El presidente y los miembros del Comité revolucionario de Algodor decretaron su
muerte. Según testigos los religiosos fueron detenidos «a las doce de la mañana»
por milicianos armados a la Casa Ayuntamiento en la que permanecieron hasta las
últimas horas de la tarde del mismo día en que fueron trasladados a la Estación
de Algodor, siendo fusilados –después de ser vejados e injuriados– en las
inmediaciones de esta por las milicias de Aranjuez en las primeras horas de la
mañana del día 25». El padre Varona fue martirizado «con los brazos en alto y
bendiciendo el nombre del Señor, Rey del Universo». En 1940 se identificaron
sus restos, y exhumados recibieron sepultura en el cementerio de Nambroca.

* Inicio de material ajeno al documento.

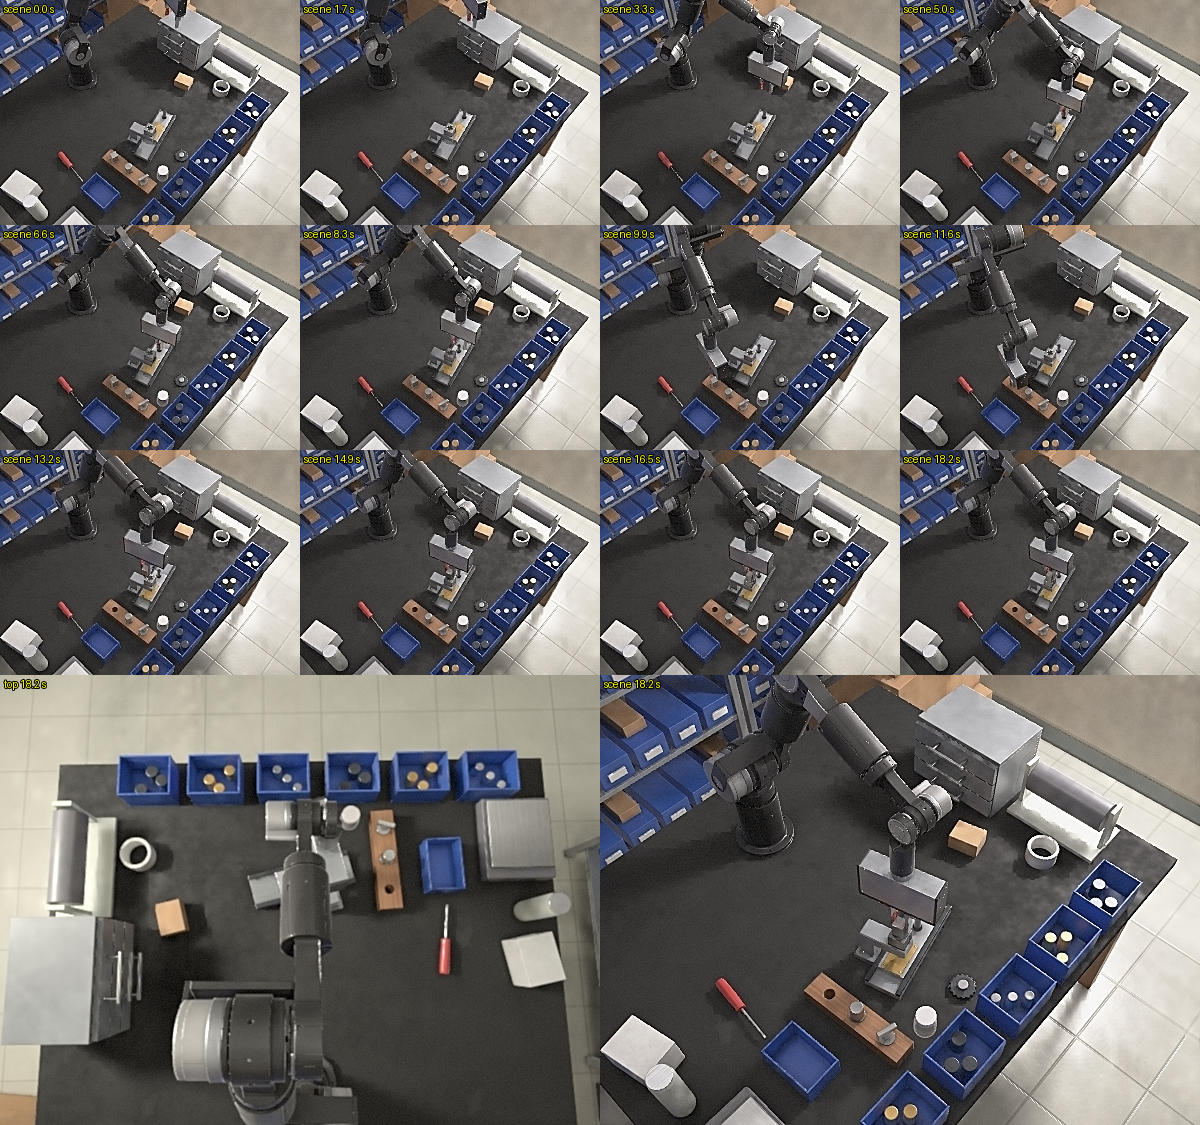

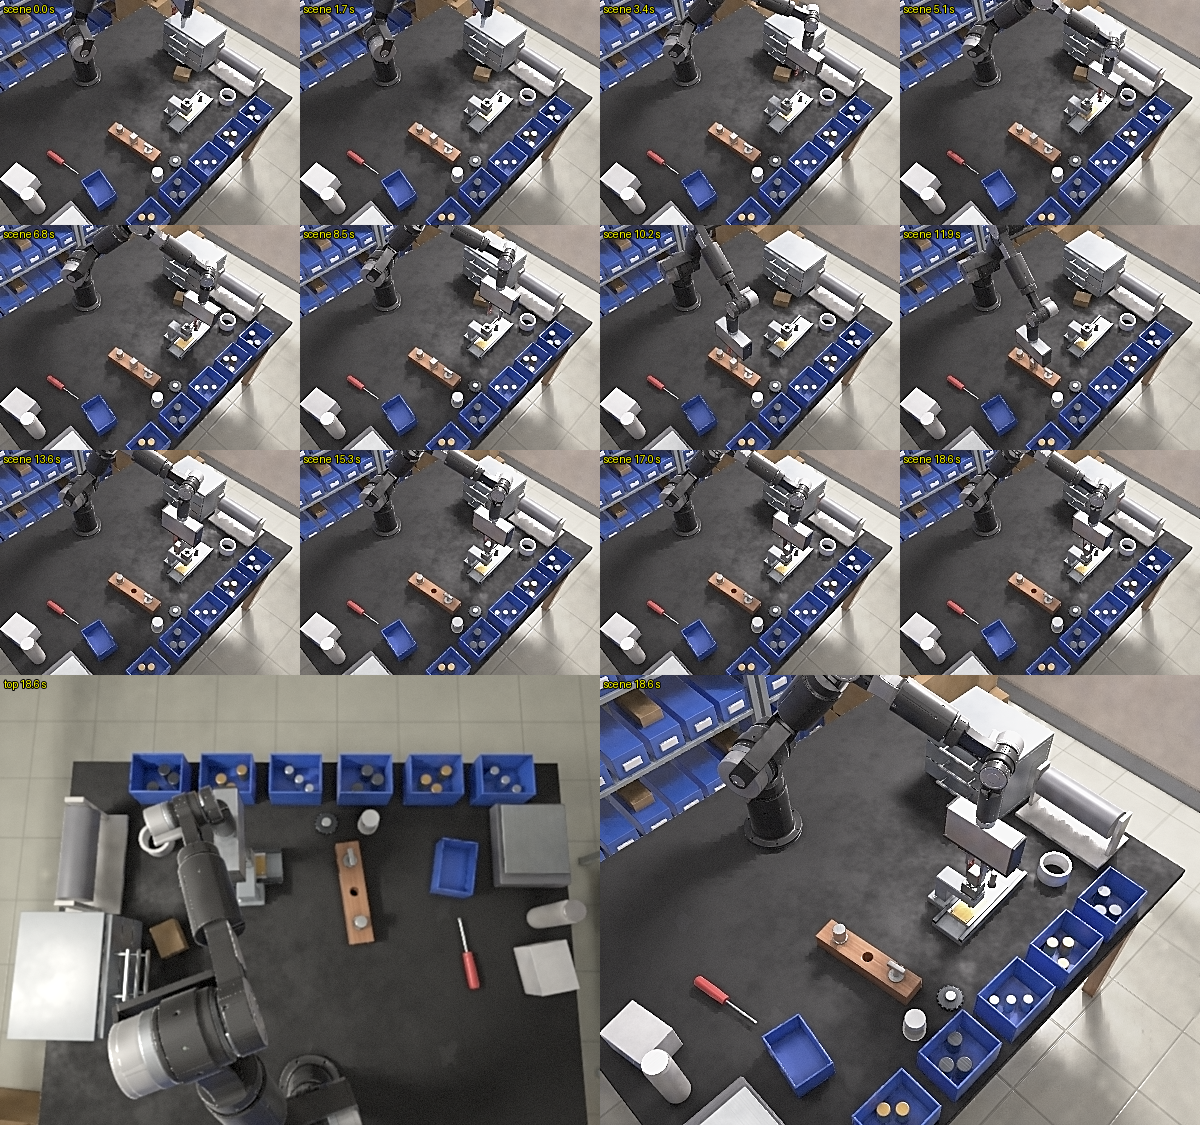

Después de iniciada su causa, su
beatificación tuvo lugar en Roma el 28 de octubre de 2007 por S.S. Benedicto
XVI,
junto con otros 498 mártires que dieron la vida por Cristo durante la
persecución religiosa durante la Guerra Civil Española y la ola anticlerical
que se inició durante el gobierno de la Segunda República Española. Entre ellos
contamos obispos, sacerdotes, religiosos, religiosas y fieles laicos, mujeres y
hombres. Tres de ellos tenían dieciséis años y el mayor setenta y ocho.